Come on, man, at least understand the concept of the reification of labour-power-at-work if you're going to debate the very concept of what it means to have capital.
The value of arbeitskraft is only extracted when the means of production are privately owned. Assets and liabilities have to cost less than the output for value to be generated, I'm saying that value should have an (extremely generous) upper bound as a compensation for the initial outlay of creating a private capital asset, after which additional value is returned either to the creators of the labour in the labour-power or the labour-power-at-work is deemed valuable to society and the value is returned in general there.
I don't know all the details of Marxism, basically because I think it's a flawed view and don't see the value in dedicating a lot of time to understanding the whole thing.

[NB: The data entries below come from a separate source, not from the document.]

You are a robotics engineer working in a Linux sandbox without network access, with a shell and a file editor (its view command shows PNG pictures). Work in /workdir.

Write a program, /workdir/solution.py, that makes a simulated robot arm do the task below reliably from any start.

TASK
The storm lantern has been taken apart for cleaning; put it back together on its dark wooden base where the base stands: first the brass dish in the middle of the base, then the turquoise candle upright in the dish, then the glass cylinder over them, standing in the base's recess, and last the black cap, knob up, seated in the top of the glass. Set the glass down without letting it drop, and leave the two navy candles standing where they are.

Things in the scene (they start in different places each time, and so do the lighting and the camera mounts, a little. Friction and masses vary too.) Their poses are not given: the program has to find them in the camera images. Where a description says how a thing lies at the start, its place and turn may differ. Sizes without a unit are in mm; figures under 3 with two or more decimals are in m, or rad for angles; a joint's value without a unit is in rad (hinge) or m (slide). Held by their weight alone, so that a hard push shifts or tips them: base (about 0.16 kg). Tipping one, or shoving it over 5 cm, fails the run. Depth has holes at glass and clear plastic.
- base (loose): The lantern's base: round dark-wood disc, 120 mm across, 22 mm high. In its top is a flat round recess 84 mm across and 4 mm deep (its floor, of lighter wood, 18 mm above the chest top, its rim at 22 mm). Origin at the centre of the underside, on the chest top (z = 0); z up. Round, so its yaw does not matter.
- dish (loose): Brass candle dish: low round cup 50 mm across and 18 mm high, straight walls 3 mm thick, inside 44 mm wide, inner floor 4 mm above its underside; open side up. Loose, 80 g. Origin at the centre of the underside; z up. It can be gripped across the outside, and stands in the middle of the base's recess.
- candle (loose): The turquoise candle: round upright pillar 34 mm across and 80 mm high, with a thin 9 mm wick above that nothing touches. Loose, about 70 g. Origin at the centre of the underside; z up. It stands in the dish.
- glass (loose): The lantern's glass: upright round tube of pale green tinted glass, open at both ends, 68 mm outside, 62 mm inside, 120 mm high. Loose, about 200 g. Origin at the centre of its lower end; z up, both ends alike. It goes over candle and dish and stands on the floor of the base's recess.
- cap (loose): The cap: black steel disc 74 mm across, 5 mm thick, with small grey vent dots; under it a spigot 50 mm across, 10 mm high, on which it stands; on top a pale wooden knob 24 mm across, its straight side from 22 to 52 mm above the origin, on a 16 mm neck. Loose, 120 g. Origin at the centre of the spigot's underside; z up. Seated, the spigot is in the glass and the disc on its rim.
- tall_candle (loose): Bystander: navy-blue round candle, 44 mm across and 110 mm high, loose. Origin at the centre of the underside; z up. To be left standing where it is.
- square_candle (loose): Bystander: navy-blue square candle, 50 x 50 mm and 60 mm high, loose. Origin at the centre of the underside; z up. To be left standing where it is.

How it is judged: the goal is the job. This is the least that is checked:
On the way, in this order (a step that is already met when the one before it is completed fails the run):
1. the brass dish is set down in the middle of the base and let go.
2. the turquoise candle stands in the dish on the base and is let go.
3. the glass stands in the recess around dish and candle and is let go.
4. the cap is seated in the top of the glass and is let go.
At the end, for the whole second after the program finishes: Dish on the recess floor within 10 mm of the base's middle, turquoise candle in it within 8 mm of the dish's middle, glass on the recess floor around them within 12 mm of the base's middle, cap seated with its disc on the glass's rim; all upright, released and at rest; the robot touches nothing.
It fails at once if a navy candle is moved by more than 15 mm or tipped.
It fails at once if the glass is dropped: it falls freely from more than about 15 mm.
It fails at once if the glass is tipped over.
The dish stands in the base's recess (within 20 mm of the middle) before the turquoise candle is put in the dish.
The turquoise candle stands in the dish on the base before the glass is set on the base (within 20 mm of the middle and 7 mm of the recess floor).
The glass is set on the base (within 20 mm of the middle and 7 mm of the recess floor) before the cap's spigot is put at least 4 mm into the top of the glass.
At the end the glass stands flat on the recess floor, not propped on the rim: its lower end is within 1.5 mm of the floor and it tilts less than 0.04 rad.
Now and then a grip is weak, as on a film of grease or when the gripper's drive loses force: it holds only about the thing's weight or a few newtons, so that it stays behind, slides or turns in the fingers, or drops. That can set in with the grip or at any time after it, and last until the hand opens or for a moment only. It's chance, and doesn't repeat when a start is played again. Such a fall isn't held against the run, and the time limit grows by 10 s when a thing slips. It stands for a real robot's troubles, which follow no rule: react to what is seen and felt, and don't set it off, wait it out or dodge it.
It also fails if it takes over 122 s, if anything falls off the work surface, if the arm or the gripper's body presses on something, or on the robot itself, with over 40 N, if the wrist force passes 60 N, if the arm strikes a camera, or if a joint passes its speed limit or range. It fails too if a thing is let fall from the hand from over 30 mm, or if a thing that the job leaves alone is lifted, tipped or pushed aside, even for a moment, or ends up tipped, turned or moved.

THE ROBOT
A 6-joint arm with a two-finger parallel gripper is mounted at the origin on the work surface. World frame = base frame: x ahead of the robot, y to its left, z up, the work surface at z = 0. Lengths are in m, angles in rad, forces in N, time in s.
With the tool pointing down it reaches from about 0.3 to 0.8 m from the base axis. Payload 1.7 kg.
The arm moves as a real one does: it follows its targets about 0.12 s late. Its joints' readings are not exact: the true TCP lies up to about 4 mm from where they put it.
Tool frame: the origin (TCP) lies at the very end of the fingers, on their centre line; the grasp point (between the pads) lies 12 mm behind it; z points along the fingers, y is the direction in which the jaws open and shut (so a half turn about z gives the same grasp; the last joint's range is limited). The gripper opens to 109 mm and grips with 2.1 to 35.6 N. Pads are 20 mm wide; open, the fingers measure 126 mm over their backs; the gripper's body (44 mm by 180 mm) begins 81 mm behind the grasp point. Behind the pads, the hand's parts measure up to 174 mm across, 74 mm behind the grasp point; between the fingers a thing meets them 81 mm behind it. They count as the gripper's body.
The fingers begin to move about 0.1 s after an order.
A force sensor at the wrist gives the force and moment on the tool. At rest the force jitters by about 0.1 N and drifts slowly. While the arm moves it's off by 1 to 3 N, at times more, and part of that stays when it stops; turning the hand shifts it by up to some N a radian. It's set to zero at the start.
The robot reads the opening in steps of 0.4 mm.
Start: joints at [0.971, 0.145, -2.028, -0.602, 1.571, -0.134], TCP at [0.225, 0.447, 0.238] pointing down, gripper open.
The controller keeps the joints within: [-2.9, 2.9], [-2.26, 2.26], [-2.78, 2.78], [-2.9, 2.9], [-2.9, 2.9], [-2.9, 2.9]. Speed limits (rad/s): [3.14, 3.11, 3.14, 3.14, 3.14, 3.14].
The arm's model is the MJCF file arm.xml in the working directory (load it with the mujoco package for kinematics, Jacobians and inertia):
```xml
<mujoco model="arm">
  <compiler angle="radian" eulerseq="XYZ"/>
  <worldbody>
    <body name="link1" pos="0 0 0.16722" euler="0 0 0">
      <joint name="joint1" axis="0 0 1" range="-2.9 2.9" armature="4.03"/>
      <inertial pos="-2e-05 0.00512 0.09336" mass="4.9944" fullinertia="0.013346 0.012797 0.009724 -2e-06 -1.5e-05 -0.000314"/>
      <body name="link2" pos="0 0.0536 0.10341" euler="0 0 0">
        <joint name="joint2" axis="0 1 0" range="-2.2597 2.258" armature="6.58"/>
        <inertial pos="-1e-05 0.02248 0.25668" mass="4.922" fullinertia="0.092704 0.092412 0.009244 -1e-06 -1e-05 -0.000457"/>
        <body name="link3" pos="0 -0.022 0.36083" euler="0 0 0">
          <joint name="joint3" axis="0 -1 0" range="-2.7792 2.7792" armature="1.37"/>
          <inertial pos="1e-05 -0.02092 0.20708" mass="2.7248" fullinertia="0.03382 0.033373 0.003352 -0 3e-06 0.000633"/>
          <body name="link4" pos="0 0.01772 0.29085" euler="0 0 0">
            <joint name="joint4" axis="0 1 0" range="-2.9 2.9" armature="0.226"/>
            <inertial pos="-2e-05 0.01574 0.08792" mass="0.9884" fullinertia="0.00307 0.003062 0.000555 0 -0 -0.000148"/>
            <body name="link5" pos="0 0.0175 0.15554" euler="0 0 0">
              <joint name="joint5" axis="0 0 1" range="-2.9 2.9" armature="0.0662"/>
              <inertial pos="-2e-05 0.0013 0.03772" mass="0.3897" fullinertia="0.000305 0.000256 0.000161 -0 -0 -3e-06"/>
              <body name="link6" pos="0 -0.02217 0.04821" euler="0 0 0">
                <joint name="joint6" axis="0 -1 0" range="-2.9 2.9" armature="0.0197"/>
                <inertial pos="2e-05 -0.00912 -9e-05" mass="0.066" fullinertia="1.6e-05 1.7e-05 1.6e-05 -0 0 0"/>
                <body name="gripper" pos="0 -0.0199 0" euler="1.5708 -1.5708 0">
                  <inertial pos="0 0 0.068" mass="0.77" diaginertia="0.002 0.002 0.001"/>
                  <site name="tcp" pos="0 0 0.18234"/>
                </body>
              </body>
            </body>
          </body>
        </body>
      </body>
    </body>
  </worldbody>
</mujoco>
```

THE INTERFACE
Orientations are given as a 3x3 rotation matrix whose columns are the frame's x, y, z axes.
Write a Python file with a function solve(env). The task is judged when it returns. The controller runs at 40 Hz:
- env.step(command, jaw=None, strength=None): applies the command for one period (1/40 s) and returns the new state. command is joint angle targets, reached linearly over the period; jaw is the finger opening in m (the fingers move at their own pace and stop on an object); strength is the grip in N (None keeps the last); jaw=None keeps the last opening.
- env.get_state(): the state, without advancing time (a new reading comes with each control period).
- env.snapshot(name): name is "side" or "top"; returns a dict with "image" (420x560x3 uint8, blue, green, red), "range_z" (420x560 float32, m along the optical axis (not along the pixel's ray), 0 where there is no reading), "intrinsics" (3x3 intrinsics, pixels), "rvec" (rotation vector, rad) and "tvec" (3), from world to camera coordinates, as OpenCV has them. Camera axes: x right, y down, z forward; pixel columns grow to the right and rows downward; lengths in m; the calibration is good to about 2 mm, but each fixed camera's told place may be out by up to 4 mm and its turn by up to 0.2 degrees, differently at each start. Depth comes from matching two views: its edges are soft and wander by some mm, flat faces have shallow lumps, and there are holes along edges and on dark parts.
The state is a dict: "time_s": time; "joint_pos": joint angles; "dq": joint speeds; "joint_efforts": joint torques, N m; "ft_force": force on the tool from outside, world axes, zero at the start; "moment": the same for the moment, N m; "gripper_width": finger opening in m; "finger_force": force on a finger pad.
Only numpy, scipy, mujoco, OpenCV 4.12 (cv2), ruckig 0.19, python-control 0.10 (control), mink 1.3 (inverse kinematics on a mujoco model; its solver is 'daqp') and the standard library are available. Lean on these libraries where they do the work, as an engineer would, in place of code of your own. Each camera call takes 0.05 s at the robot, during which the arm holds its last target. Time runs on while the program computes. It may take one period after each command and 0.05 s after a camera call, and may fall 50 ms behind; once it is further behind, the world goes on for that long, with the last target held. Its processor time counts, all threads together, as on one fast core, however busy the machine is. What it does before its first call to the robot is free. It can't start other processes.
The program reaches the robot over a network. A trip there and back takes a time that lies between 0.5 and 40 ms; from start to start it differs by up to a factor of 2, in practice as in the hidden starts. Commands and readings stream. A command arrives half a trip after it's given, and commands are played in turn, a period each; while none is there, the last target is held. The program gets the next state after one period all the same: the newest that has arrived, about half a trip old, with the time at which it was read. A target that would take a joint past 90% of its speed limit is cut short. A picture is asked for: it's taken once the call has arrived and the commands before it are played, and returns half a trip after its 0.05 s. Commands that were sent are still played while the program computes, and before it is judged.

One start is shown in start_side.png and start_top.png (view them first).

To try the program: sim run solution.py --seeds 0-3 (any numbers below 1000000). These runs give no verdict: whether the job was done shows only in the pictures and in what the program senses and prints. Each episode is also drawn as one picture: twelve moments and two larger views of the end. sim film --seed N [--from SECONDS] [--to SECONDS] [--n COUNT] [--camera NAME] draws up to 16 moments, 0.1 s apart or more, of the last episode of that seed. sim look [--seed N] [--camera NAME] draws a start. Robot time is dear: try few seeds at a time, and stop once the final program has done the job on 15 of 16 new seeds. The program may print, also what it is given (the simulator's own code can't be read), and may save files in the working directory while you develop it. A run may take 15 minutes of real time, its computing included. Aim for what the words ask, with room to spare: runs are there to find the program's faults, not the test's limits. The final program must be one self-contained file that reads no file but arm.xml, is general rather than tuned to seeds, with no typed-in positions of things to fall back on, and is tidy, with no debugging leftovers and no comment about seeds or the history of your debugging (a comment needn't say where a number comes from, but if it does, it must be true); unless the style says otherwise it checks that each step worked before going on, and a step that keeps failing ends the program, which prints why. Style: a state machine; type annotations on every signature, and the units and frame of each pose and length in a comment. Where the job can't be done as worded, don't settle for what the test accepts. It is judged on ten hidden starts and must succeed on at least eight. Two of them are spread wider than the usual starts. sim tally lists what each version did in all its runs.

The problem is that, again, you are suggesting that company owners be forced to give up their ownership, in this case it seems like you are saying they should be forced to give it away to employees? That's where all the value we are talking about is, it's the value of stock, or ownership, that's worth billions.
Why should owners of anything be forced to give up that ownership? If they sell or give any ownership that should be their choice, not forced. This goes for anything from your car to your house to your company, ownership is ownership.
pro-capitalism, pro-socialism, pro-communism, pro-anarchism are all post-Marxist.
Just like things like "subconscious" or "trauma" or "unconscious thought" are post-Freudian.
You can be the most ardent unrestricted market Libertarian, you're still using Marxist terminology. We're not debating whether money exists, we're debating about how to use it.
For e.g., it's talking about whether you like strawberry or chocolate ice cream, not that milk doesn't exist.
I don't know all the details of Marxism, basically because I think it's a flawed view and don't see the value in dedicating a lot of time to understanding the whole thing.
I thought the same thing before I actually started to think critically about socialism (and just life in general) and take some time to read into it. A lot of your reasoning isn't too far off from how I understood the world. It's possible that the only reason you believe it to be so deeply flawed is because you haven't spent much time learning about it. Just my opinion.